I might add many similar facts to the above interesting observations. The mass of evidence existing on the subject establishes beyond all doubt that patients have been thrown into trances by persons who have previously mesmerised them in the common way, at distances which seem to preclude the idea of any physical agent having been the medium of communication between the two parties. The operation seems to have been in those instances mental. Then how is such a result to be explained?—or by what expression can it be brought to tally with the principles I am endeavouring to substantiate? I shape the answer thus:—

The first step is ordinary mesmerising; in other words, the operator directs an Od-current upon the patient, the Od in whose system is thereby disturbed; and initiatory trance ensues as the consequence.

Secondly, The mind of the patient thus entranced enters into relation with, or is attracted towards, the mind or person of the mesmeriser.
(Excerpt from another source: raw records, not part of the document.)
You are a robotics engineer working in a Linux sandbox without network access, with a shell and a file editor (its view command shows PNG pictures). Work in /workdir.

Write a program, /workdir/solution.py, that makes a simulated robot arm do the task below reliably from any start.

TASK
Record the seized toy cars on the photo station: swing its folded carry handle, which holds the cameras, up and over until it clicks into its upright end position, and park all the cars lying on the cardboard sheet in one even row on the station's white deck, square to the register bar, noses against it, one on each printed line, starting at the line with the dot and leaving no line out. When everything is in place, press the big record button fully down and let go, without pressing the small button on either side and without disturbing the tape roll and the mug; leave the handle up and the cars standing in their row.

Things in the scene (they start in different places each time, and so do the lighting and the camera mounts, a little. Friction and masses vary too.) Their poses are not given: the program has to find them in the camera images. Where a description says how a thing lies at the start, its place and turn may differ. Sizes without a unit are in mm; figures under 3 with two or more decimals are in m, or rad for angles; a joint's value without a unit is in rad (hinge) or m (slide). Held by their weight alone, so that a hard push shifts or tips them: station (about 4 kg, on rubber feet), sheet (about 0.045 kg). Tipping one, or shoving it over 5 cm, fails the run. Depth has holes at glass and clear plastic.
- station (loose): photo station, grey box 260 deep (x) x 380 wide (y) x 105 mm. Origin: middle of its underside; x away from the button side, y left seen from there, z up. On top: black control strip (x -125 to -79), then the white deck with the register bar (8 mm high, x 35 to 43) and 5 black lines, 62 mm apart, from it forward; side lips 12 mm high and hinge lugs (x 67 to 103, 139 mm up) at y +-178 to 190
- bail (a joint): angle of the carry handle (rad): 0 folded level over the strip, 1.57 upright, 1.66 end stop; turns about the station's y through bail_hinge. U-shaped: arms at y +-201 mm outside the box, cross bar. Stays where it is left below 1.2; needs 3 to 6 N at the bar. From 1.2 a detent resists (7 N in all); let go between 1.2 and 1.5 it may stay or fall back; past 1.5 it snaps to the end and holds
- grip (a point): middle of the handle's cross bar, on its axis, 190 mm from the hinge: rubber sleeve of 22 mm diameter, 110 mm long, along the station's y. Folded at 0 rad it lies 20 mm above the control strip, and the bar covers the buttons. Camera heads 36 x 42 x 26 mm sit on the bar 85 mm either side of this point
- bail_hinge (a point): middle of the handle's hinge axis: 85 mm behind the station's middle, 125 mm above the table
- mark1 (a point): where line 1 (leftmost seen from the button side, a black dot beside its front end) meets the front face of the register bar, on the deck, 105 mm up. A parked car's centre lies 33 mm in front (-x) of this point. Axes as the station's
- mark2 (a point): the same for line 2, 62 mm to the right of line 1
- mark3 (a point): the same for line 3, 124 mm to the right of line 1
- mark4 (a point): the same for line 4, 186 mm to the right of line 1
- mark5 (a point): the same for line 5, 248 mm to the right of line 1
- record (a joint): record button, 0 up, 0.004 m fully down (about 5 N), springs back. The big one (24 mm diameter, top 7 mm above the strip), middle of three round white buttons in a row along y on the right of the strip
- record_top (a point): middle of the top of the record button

I remember witnessing a most decisive instance in which the operation of this attraction was singularly manifested. The place was Dr. Elliotson’s waiting-room; the patient, a young man whom Mr. Simpson had entranced. Mr. Simpson then moved about the room, standing still at several points in it in succession. The young man seemed attracted towards Mr. Simpson, to whom he drew near each time he stopped; then he pressed against Mr. Simpson, jostling him out of his place, which he planted himself in—his countenance bearing an expression of huge delight at what he had achieved. But in half a minute he began to look anxious and uneasy; and again—his eyes being shut all the while—he set off in search of Mr. Simpson, and repeated the same scene. There exists, it would appear, an attraction between the (mind of the?) entranced person and (that of?) his mesmeriser, or (that of?) any other person with whom the entranced person has secondarily come into relation.

Then, thirdly, It may be presumed that, in phenomena which are purely mental, space and distance go for nothing. But if this supposition be admitted, it would be as easy for a mesmeriser to entrance by a mental effort a sensitive and habituated patient at a hundred miles off as at the end of the same room. The phenomenon thus viewed is wholly exoneural. The one mind is supposed to be actually sensitive to the influence of the other. Each of the two minds, though in different degrees, energizes, it may be imagined, beyond its bodily frame. And the mind of the patient feels the force of the mesmeriser’s will acting upon it, and slips as it were at once, by the accustomed track, out of the normal into the abnormal psychico-neural relation.

Still I cannot get rid of a lurking notion that, in the phenomena last considered, the Od-force contributes an element of physical or physico-dynamic influence. For, putting for the moment aside the idea of mental action, what is to prevent two living bodies, that may be in Od-relation, or in exact Od-unison, from physically influencing one another at indefinite distances?

IX. Trance-Diagnosis

IX. Trance-Diagnosis.—From Boppard, where I was residing in the winter of 1845-6, I sent to an American gentleman residing in Paris a lock of hair, which Col. C—, an invalid then under my care, had cut from his own head, and wrapped in writing-paper from his own writing-desk. Col. C—was unknown even by name to this American gentleman, who had no clue whatever whereby to identify the proprietor of the hair. And all that he had to do and did was to place the paper, enclosing the lock of hair, in the hands of a noted Parisian somnambulist. She stated, in the opinion she gave on the case, that Col. C—had partial palsy of the hips and legs, and that for another complaint he was in the habit of using a surgical instrument. The patient laughed heartily at the idea of the distant somnambulist having so completely realized him.